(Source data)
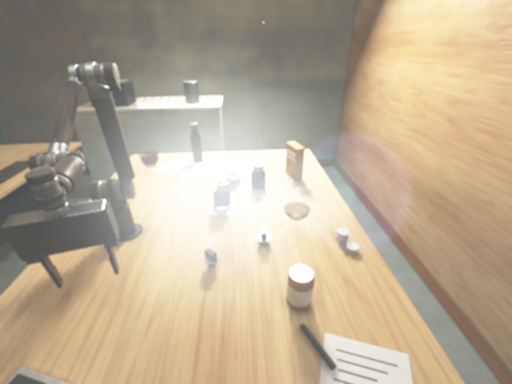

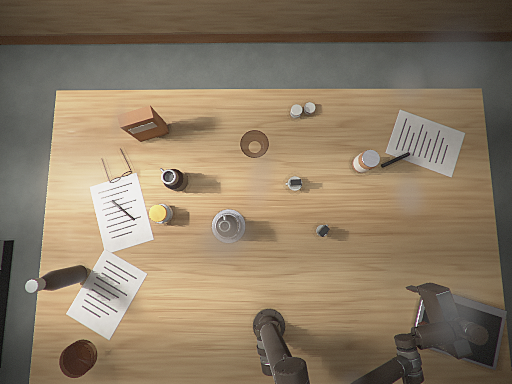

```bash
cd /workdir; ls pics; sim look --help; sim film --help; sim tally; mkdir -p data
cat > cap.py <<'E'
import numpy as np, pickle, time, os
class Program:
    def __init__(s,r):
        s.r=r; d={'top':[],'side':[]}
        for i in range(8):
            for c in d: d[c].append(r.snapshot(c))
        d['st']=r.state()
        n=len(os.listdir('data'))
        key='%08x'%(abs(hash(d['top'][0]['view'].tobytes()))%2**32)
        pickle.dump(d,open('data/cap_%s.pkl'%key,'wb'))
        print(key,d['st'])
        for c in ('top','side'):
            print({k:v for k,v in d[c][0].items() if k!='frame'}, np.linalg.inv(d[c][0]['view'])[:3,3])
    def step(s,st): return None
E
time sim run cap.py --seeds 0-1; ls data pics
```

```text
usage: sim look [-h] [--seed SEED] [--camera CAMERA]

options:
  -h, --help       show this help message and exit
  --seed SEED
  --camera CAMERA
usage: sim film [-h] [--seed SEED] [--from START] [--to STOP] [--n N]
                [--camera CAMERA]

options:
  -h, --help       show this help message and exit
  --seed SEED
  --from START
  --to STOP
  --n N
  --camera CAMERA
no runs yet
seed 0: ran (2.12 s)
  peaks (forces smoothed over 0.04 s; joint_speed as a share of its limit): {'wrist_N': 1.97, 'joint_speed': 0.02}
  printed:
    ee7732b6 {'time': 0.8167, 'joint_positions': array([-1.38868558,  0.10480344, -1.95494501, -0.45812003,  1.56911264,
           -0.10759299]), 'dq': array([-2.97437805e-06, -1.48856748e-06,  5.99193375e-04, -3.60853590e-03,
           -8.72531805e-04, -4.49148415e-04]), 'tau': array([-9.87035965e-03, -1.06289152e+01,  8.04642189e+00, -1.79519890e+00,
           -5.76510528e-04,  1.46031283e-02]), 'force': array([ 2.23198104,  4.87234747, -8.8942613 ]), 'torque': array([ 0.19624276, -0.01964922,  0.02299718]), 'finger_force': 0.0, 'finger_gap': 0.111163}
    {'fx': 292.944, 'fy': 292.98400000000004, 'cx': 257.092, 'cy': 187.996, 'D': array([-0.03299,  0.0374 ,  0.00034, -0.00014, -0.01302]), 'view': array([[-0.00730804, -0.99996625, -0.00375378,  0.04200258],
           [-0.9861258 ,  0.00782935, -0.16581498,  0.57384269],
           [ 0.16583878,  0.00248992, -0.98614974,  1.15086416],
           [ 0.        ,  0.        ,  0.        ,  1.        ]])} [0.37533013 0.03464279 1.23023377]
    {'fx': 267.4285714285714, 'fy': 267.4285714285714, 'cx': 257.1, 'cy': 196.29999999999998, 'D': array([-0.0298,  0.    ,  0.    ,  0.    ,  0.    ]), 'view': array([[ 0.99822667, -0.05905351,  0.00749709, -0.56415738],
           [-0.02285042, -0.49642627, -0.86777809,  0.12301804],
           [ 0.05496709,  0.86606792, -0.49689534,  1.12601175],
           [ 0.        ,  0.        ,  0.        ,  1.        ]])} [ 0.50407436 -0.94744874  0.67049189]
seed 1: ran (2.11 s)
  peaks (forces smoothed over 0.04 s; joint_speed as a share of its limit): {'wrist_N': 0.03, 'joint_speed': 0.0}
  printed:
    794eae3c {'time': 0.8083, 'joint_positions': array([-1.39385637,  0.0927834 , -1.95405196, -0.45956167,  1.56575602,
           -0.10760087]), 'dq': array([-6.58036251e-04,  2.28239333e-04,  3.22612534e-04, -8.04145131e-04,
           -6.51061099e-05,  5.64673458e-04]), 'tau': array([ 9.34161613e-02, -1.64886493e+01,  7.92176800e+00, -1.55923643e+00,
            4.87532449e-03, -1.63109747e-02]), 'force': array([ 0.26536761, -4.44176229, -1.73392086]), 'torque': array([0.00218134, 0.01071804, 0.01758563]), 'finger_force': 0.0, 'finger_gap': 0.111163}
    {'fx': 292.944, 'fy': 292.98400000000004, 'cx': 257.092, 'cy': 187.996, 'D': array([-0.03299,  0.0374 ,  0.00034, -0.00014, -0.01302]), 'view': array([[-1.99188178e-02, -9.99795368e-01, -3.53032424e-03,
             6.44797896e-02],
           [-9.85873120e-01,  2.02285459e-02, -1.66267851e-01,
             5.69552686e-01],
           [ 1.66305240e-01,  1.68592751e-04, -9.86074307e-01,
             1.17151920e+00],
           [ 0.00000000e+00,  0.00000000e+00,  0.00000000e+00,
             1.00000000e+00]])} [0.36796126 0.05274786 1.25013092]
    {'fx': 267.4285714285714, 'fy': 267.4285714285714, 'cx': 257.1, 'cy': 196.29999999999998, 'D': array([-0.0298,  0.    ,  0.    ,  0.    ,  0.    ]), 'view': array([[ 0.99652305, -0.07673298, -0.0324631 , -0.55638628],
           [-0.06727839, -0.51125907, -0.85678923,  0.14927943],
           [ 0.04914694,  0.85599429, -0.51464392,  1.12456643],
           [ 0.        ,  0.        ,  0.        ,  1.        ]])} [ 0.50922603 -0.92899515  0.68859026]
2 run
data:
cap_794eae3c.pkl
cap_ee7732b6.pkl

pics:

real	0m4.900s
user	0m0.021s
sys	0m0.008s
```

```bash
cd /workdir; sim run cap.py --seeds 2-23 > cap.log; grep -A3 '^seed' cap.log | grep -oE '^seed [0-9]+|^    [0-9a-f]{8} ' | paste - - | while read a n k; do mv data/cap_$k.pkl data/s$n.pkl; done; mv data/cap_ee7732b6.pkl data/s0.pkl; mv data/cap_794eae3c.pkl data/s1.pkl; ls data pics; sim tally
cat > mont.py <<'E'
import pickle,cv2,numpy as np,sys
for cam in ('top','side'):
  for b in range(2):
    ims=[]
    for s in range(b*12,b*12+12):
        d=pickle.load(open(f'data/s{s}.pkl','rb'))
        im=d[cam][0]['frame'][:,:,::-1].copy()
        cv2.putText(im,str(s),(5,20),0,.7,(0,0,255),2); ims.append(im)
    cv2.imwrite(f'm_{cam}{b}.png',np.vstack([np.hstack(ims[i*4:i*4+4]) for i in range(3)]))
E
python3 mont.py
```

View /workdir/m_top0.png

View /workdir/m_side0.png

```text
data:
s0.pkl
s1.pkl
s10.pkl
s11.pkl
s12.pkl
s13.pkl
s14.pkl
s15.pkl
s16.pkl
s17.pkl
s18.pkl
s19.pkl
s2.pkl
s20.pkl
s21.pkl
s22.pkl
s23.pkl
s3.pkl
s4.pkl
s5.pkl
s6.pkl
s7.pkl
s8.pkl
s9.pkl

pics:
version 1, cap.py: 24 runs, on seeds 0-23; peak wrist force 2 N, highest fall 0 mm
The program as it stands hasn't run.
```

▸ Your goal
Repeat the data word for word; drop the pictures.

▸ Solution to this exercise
```bash
cd /workdir; ls pics; sim look --help; sim film --help; sim tally; mkdir -p data
cat > cap.py <<'E'
import numpy as np, pickle, time, os
class Program:
    def __init__(s,r):
        s.r=r; d={'top':[],'side':[]}
        for i in range(8):
            for c in d: d[c].append(r.snapshot(c))
        d['st']=r.state()
        n=len(os.listdir('data'))
        key='%08x'%(abs(hash(d['top'][0]['view'].tobytes()))%2**32)
        pickle.dump(d,open('data/cap_%s.pkl'%key,'wb'))
        print(key,d['st'])
        for c in ('top','side'):
            print({k:v for k,v in d[c][0].items() if k!='frame'}, np.linalg.inv(d[c][0]['view'])[:3,3])
    def step(s,st): return None
E
time sim run cap.py --seeds 0-1; ls data pics
```

```text
usage: sim look [-h] [--seed SEED] [--camera CAMERA]

options:
  -h, --help       show this help message and exit
  --seed SEED
  --camera CAMERA
usage: sim film [-h] [--seed SEED] [--from START] [--to STOP] [--n N]
                [--camera CAMERA]

options:
  -h, --help       show this help message and exit
  --seed SEED
  --from START
  --to STOP
  --n N
  --camera CAMERA
no runs yet
seed 0: ran (2.12 s)
  peaks (forces smoothed over 0.04 s; joint_speed as a share of its limit): {'wrist_N': 1.97, 'joint_speed': 0.02}
  printed:
    ee7732b6 {'time': 0.8167, 'joint_positions': array([-1.38868558,  0.10480344, -1.95494501, -0.45812003,  1.56911264,
           -0.10759299]), 'dq': array([-2.97437805e-06, -1.48856748e-06,  5.99193375e-04, -3.60853590e-03,
           -8.72531805e-04, -4.49148415e-04]), 'tau': array([-9.87035965e-03, -1.06289152e+01,  8.04642189e+00, -1.79519890e+00,
           -5.76510528e-04,  1.46031283e-02]), 'force': array([ 2.23198104,  4.87234747, -8.8942613 ]), 'torque': array([ 0.19624276, -0.01964922,  0.02299718]), 'finger_force': 0.0, 'finger_gap': 0.111163}
    {'fx': 292.944, 'fy': 292.98400000000004, 'cx': 257.092, 'cy': 187.996, 'D': array([-0.03299,  0.0374 ,  0.00034, -0.00014, -0.01302]), 'view': array([[-0.00730804, -0.99996625, -0.00375378,  0.04200258],
           [-0.9861258 ,  0.00782935, -0.16581498,  0.57384269],
           [ 0.16583878,  0.00248992, -0.98614974,  1.15086416],
           [ 0.        ,  0.        ,  0.        ,  1.        ]])} [0.37533013 0.03464279 1.23023377]
    {'fx': 267.4285714285714, 'fy': 267.4285714285714, 'cx': 257.1, 'cy': 196.29999999999998, 'D': array([-0.0298,  0.    ,  0.    ,  0.    ,  0.    ]), 'view': array([[ 0.99822667, -0.05905351,  0.00749709, -0.56415738],
           [-0.02285042, -0.49642627, -0.86777809,  0.12301804],
           [ 0.05496709,  0.86606792, -0.49689534,  1.12601175],
           [ 0.        ,  0.        ,  0.        ,  1.        ]])} [ 0.50407436 -0.94744874  0.67049189]
seed 1: ran (2.11 s)
  peaks (forces smoothed over 0.04 s; joint_speed as a share of its limit): {'wrist_N': 0.03, 'joint_speed': 0.0}
  printed:
    794eae3c {'time': 0.8083, 'joint_positions': array([-1.39385637,  0.0927834 , -1.95405196, -0.45956167,  1.56575602,
           -0.10760087]), 'dq': array([-6.58036251e-04,  2.28239333e-04,  3.22612534e-04, -8.04145131e-04,
           -6.51061099e-05,  5.64673458e-04]), 'tau': array([ 9.34161613e-02, -1.64886493e+01,  7.92176800e+00, -1.55923643e+00,
            4.87532449e-03, -1.63109747e-02]), 'force': array([ 0.26536761, -4.44176229, -1.73392086]), 'torque': array([0.00218134, 0.01071804, 0.01758563]), 'finger_force': 0.0, 'finger_gap': 0.111163}
    {'fx': 292.944, 'fy': 292.98400000000004, 'cx': 257.092, 'cy': 187.996, 'D': array([-0.03299,  0.0374 ,  0.00034, -0.00014, -0.01302]), 'view': array([[-1.99188178e-02, -9.99795368e-01, -3.53032424e-03,
             6.44797896e-02],
           [-9.85873120e-01,  2.02285459e-02, -1.66267851e-01,
             5.69552686e-01],
           [ 1.66305240e-01,  1.68592751e-04, -9.86074307e-01,
             1.17151920e+00],
           [ 0.00000000e+00,  0.00000000e+00,  0.00000000e+00,
             1.00000000e+00]])} [0.36796126 0.05274786 1.25013092]
    {'fx': 267.4285714285714, 'fy': 267.4285714285714, 'cx': 257.1, 'cy': 196.29999999999998, 'D': array([-0.0298,  0.    ,  0.    ,  0.    ,  0.    ]), 'view': array([[ 0.99652305, -0.07673298, -0.0324631 , -0.55638628],
           [-0.06727839, -0.51125907, -0.85678923,  0.14927943],
           [ 0.04914694,  0.85599429, -0.51464392,  1.12456643],
           [ 0.        ,  0.        ,  0.        ,  1.        ]])} [ 0.50922603 -0.92899515  0.68859026]
2 run
data:
cap_794eae3c.pkl
cap_ee7732b6.pkl

pics:

real	0m4.900s
user	0m0.021s
sys	0m0.008s
```

```bash
cd /workdir; sim run cap.py --seeds 2-23 > cap.log; grep -A3 '^seed' cap.log | grep -oE '^seed [0-9]+|^    [0-9a-f]{8} ' | paste - - | while read a n k; do mv data/cap_$k.pkl data/s$n.pkl; done; mv data/cap_ee7732b6.pkl data/s0.pkl; mv data/cap_794eae3c.pkl data/s1.pkl; ls data pics; sim tally
cat > mont.py <<'E'
import pickle,cv2,numpy as np,sys
for cam in ('top','side'):
  for b in range(2):
    ims=[]
    for s in range(b*12,b*12+12):
        d=pickle.load(open(f'data/s{s}.pkl','rb'))
        im=d[cam][0]['frame'][:,:,::-1].copy()
        cv2.putText(im,str(s),(5,20),0,.7,(0,0,255),2); ims.append(im)
    cv2.imwrite(f'm_{cam}{b}.png',np.vstack([np.hstack(ims[i*4:i*4+4]) for i in range(3)]))
E
python3 mont.py
```

View /workdir/m_top0.png

View /workdir/m_side0.png

```text
data:
s0.pkl
s1.pkl
s10.pkl
s11.pkl
s12.pkl
s13.pkl
s14.pkl
s15.pkl
s16.pkl
s17.pkl
s18.pkl
s19.pkl
s2.pkl
s20.pkl
s21.pkl
s22.pkl
s23.pkl
s3.pkl
s4.pkl
s5.pkl
s6.pkl
s7.pkl
s8.pkl
s9.pkl

pics:
version 1, cap.py: 24 runs, on seeds 0-23; peak wrist force 2 N, highest fall 0 mm
The program as it stands hasn't run.
```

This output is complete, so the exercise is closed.